Ein Polizeieinsatz bei einer Demonstration in Leipzig, bei der die Versammlungsleiterin und Linken-Landtagsabgeordnete Juliane Nagel kurzzeitig festgesetzt wurde, hat Kritik ausgelöst. Es sei ein «unglaublicher Vorgang», dass die Anmelderin einer Demonstration, die noch dazu parlamentarische Immunität besitze, «wie eine Straftäterin im Polizeigriff abgeführt und dann die Identität festgestellt wird», erklärten die Bundesvorsitzenden der Linken, Janine Wissler und Martin Schirdewan. Der Leipziger Polizeipräsident René Demmler traf sich am Freitag mit Nagel zu einem Gespräch. Beide riefen hinterher zur Deeskalation auf.

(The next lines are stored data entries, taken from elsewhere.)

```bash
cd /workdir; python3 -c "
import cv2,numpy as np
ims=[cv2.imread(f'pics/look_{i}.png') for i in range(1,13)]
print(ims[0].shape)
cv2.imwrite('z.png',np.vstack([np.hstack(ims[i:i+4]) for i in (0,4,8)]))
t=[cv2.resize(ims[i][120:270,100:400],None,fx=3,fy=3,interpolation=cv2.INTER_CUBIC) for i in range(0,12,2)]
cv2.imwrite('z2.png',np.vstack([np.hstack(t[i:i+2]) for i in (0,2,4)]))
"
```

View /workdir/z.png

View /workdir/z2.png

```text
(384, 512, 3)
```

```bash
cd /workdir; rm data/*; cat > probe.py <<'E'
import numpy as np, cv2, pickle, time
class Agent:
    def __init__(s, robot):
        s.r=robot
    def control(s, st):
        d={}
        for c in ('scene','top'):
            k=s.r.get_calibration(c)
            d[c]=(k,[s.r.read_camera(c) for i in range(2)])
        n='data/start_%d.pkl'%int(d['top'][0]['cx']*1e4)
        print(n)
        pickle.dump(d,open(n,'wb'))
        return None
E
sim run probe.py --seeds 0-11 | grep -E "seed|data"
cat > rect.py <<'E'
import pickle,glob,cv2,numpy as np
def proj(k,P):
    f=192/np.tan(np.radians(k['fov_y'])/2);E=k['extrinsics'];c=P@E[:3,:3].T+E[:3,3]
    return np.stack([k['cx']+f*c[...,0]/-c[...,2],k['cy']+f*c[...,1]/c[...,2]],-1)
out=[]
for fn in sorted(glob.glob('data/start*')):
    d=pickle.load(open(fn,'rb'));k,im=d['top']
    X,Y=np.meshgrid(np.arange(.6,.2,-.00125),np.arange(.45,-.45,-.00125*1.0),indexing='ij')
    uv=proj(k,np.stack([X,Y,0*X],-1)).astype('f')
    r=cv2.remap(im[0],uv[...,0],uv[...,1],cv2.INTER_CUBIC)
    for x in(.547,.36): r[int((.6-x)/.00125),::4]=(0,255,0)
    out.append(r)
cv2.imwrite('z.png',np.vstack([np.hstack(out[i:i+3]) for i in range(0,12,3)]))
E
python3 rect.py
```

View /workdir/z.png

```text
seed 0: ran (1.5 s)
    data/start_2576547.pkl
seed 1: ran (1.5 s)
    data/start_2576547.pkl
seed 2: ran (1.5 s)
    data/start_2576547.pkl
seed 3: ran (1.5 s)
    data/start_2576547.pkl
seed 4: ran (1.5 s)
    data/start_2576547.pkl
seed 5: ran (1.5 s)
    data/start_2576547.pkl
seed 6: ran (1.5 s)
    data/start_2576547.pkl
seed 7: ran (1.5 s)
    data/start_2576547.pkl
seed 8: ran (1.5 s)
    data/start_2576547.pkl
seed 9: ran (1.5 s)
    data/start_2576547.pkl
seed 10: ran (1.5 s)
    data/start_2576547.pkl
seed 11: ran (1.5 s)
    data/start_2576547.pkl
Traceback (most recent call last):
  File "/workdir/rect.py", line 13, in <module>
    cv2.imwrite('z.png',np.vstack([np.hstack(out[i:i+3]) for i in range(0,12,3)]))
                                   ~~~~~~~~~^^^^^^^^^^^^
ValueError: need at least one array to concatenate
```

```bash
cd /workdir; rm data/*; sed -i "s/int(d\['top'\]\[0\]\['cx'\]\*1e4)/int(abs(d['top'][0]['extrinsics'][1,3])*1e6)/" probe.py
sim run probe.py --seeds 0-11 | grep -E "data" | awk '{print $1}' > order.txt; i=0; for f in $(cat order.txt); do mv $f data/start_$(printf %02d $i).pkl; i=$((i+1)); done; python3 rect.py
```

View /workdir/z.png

Die Polizei hatte Nagel am Donnerstagabend nach eigenen Angaben festgehalten, weil «die Störung einer Amtshandlung» im Raum stehe. Den handelnden Einsatzkräften sei die Politikerin unbekannt gewesen. Nachdem ihre Identität festgestellt worden sei, habe man Nagel wieder entlassen. Die Linken-Politikerin hatte die Demonstration am Kindertag am 1. Juni angemeldet. Für den Aufzug war als «Tag der Jugend» oder «Jugendkampftag» mobilisiert worden. Laut Polizei wurden von Teilnehmerinnen und Teilnehmern polizeifeindliche Sprüche gerufen.
Die Abgeordnete, die auch Stadträtin in Leipzig ist, hatte in einem Videostatement berichtet, dass sie «relativ brutal» zu einem Polizeiauto geschleppt worden sei. «Im Polizeiauto ist mir auch gesagt worden, dass es den Beamten scheißegal ist, ob ich eine Abgeordnete bin.» Ihre Anwältin habe die Polizei in Telefonaten darauf hingewiesen, dass sie so nicht vorgehen könne.
Der sächsische Grünen-Innenexperte Valentin Lippmann erklärte auf Twitter, ein solches Vorgehen gegen eine Versammlungsleiterin, die zugleich Landtagsabgeordnete ist, sei «indiskutabel». Der SPD-Innenpolitiker Albrecht Pallas kündigte eine «Nachbetrachtung» im Innenausschuss an. Die Linken-Landtagsabgeordnete Kerstin Köditz sprach von einer womöglich gewollten Eskalation der Polizei und Polizeiführung bei der Demo am Donnerstag und einer vorherigen am Mittwoch.
In Leipzig ist die Lage seit Mittwoch angespannt. An dem Tag war das Urteil gegen die Studentin Lina E. und drei Mitangeklagte wegen Überfällen auf vermeintliche oder tatsächliche Neonazis gefallen. Am Mittwochabend war eine Soli-Demo für Lina E. in Leipzig gleich zu Beginn gestoppt worden. Danach eskalierte die Lage kurzzeitig, es flogen Böller und Steine auf die Polizeibeamten.
Die linke Szene mobilisiert seit langem überregional für den Samstag nach dem Urteil zu einem «Tag X» nach Leipzig. Die Stadt hat diese geplante Demo inzwischen verboten, weil ein unfriedlicher Verlauf zu befürchten sei. Der Anmelder hat dagegen geklagt. Eine Entscheidung des Verwaltungsgerichts Leipzig steht noch aus.
Die Demo am Kindertag hatte an sich nichts mit dem «Tag X» zu tun. Sie war gleichwohl von einem starken Polizeiaufgebot begleitet worden, ein Hubschrauber kreiste über der Stadt. Laut Polizei hatte die Demo 170 Teilnehmerinnen und Teilnehmer.
An dem Gespräch zwischen Nagel und Demmler am Freitag beteiligte sich auch Sachsens Innenminister Armin Schuster (CDU). «Es erfolgte eine sachliche und zugleich kritische Auseinandersetzung mit dem Polizeieinsatz und dem Versammlungsgeschehen, für das sie als Leiterin eine Verantwortung innehatte», so die Polizei. Sollte tatsächlich ein Beamter erklärt haben, Nagels Abgeordnetenstatus sei ihm egal, dann sei die Kommunikation «weder professionell noch in der Sache angemessen». Gleichwohl müsse die Polizei bei Verstößen gegen Normen einschreiten.
Juliane Nagel twitterte, dass sie den «rabiaten Polizeieinsatz bei und nach der Demo» deutlich kritisiert habe. Sie erklärte ebenso wie die Polizei mit Blick auf den «Tag X», dass jetzt Deeskalation nötig sei.